Richard Sandiford wrote:
> Thanks for the review.  You asked for feedback on the -Ox thing (although
> I suspect you'll wish you hadn't), so here goes...

:-)

> If you're not convinced that it's so target-dependent, consider that
> powerpc64-linux-gnu uses the GOT for most symbol accesses, including
> non-PIC accesses to locally-binding symbols. 
> 
> But on powerpc32-linux-gnu, executables can use high/low accesses to
> compute a locally-binding symbol.

If you have base+offset addressing, does using a section anchor actually
hurt you?  I would have thought that you would just end up with an
offset on each load/store instruction.  (I don't know if that causes the
instruction to take more cycles or use more function units, though.)

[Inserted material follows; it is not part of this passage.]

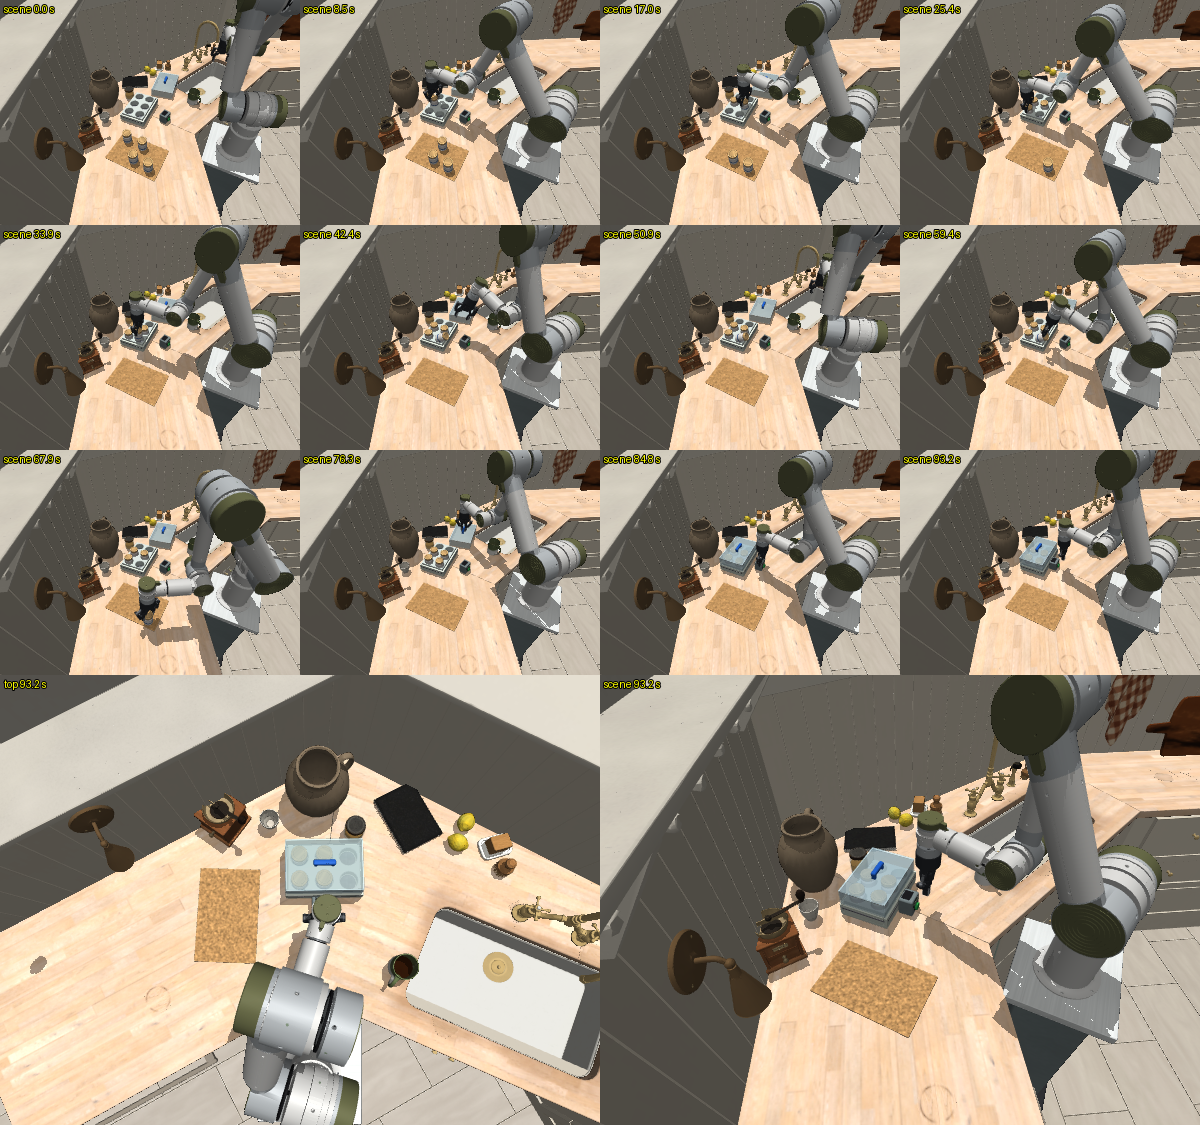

On an architecture without base+offset addressing, like Itanium, anchors
would lose, if you have the ability to synthesize addresses in two
instructions, and you only have one address.

However, even there, I'd expect you'd be better off by exposing the
section anchor to the compiler, and then, if there were only one address
required, converting it back to a direct calculation.  Fundamentally,
the placing of data into blocks is giving the compiler strictly more
information.  Maybe what I should argue is that we should always place
data into blocks, even if we don't actually use the anchor for code
generation.

In any case, I think I'm out of my depth.  I'm happy to leave it to the
PowerPC maintainers to determine whether or not the option should be
enabled there.

> However, there's no such penalty when you're using things like high/low
> accesses. or per-function constant pools.  Targets that use those sorts
> of access would probably do better if we reused addresses that the
> function has to calculate anyway.

That's a good idea, for a future improvement.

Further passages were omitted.